Mpox: o que é, sintomas, transmissão e cenário atual no Brasil

Entenda como a mpox se manifesta, como ocorre a transmissão, quais são os sinais de alerta e qual é a situação atual da doença no Brasil em 2026

Publicado por Juliana Brito

9 de abril de 2026

Nos últimos anos, algumas doenças passaram a ganhar mais espaço no noticiário e nas conversas do dia a dia, especialmente quando há aumento de casos em diferentes regiões. A mpox, anteriormente conhecida como varíola dos macacos, é um desses exemplos.

Embora tenha ganhado maior visibilidade a partir de 2022, a doença não é recente. O vírus responsável pela infecção já era conhecido há décadas, mas o comportamento epidemiológico mudou nos últimos anos, com registros fora das regiões onde a circulação era mais comum.

Segundo dados do Ministério da Saúde, o Brasil já registrou cerca de 12 mil casos de 2022 a 2024. Em 2026, os números permanecem mais baixos, com cerca de 140 confirmações até o momento, mas seguem sob monitoramento das autoridades de saúde.

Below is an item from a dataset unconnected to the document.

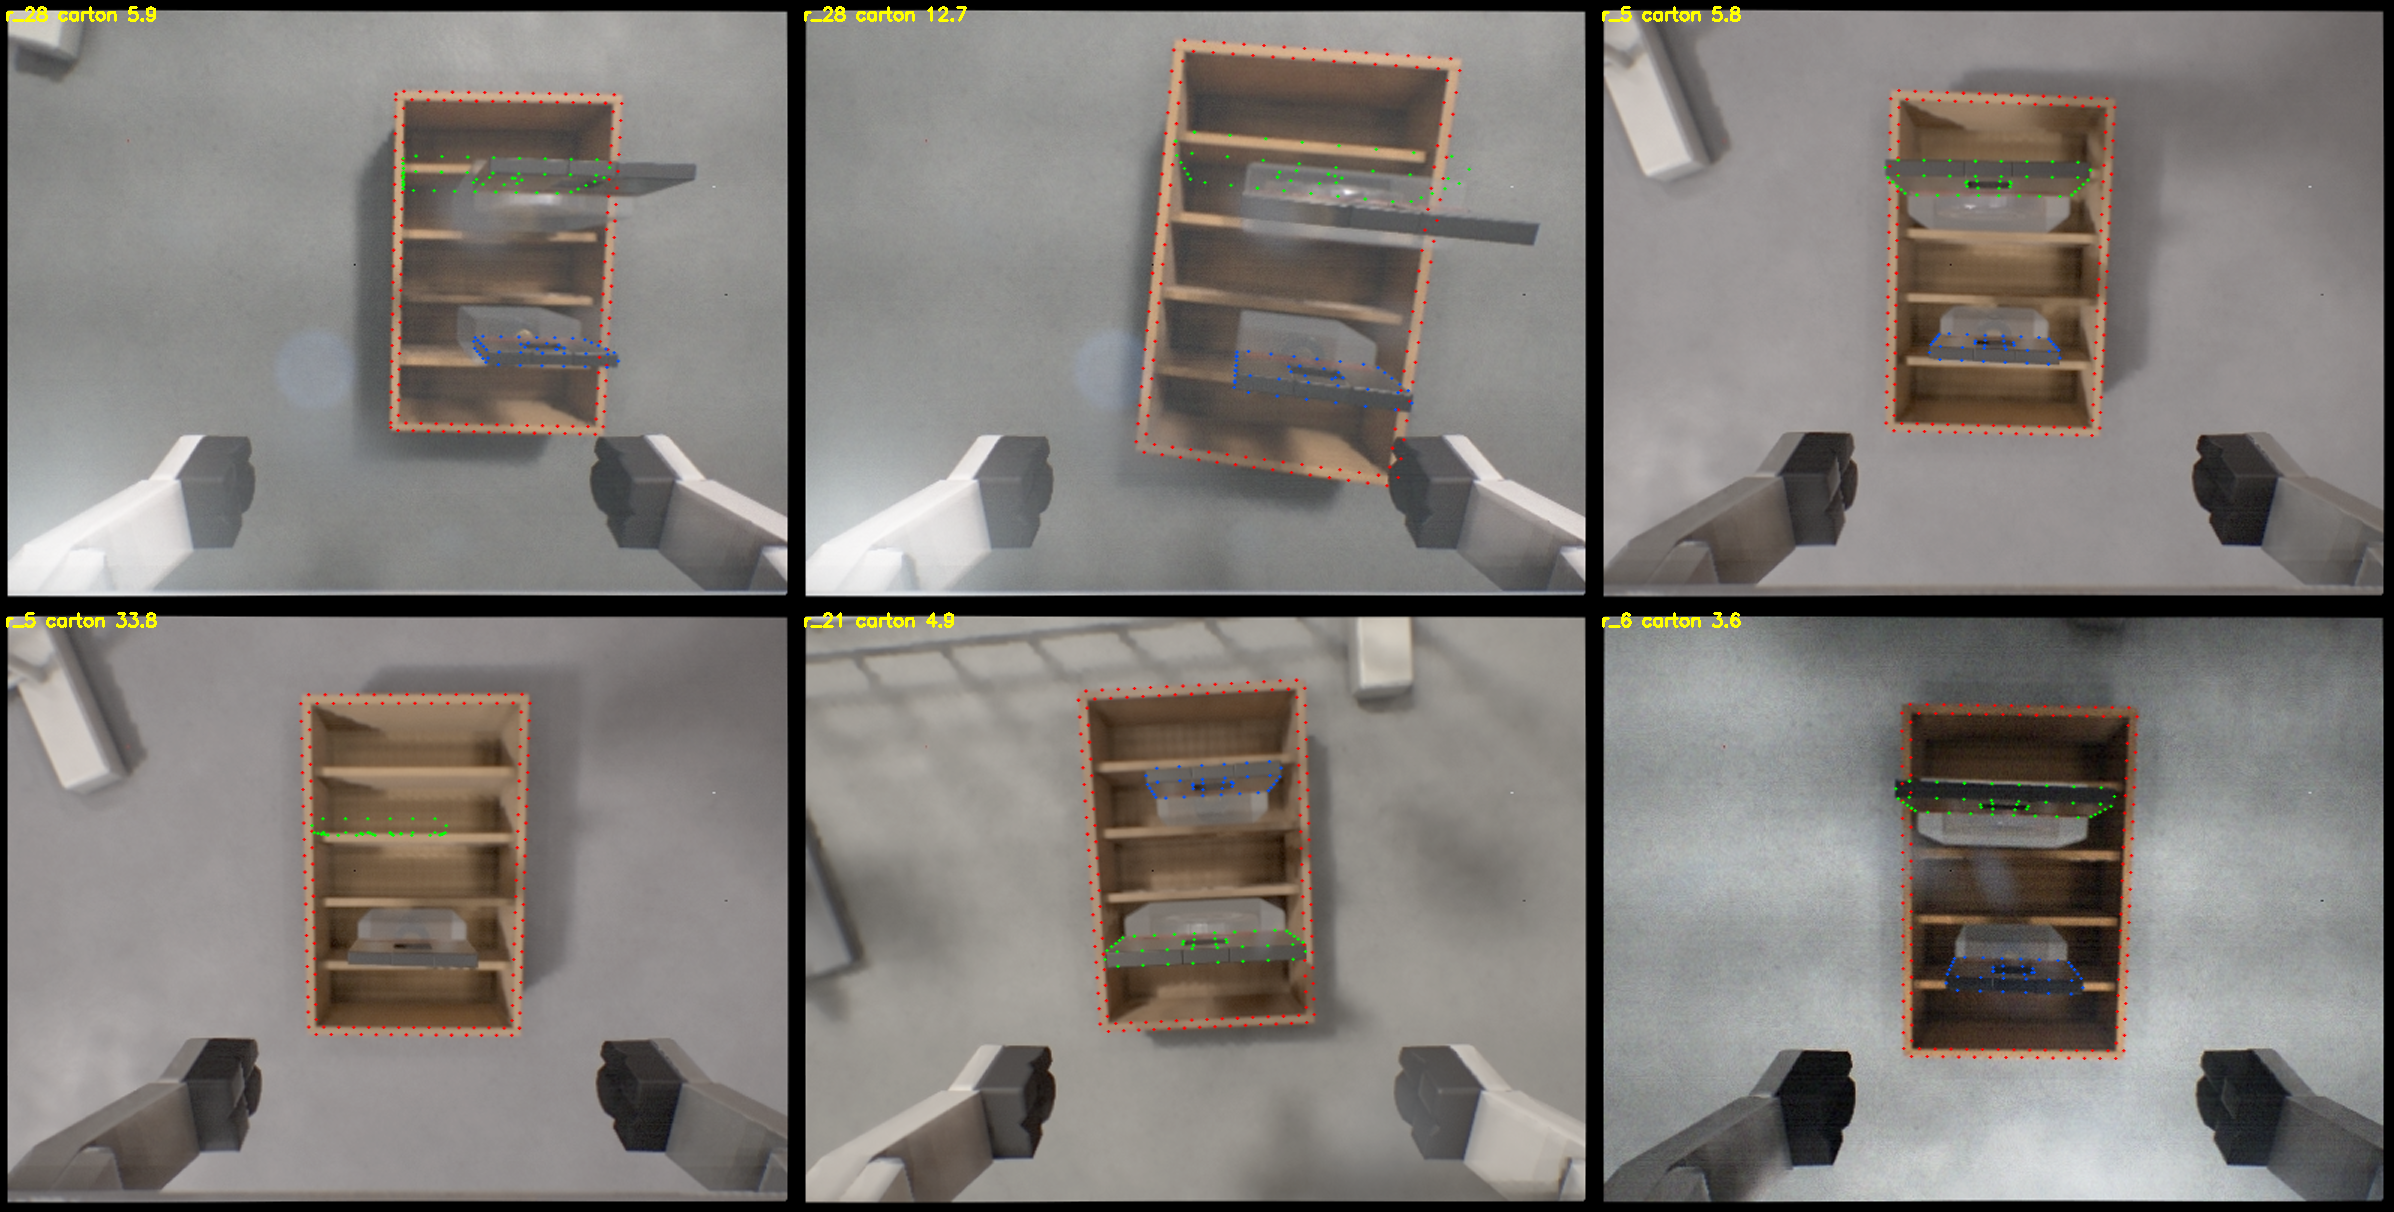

Esse cenário reforça a importância de entender melhor a doença, seus sinais e formas de transmissão. Ao longo deste conteúdo, você vai descobrir o que é a mpox, como identificar os sintomas, quando procurar atendimento e quais medidas ajudam a reduzir o risco de infecção.

Navegue pelo texto:

1. O que é mpox?

A mpox é uma doença infecciosa causada pelo vírus monkeypox (MPXV), que pertence ao gênero Orthopoxvirus, o mesmo grupo da varíola humana.

A partir de 2022, a condição voltou a ter destaque por conta de casos identificados em diferentes países, inclusive fora das regiões onde a doença era considerada endêmica. Com essa mudança no padrão de ocorrência, o tema passou a fazer parte de forma mais frequente das discussões sobre saúde pública.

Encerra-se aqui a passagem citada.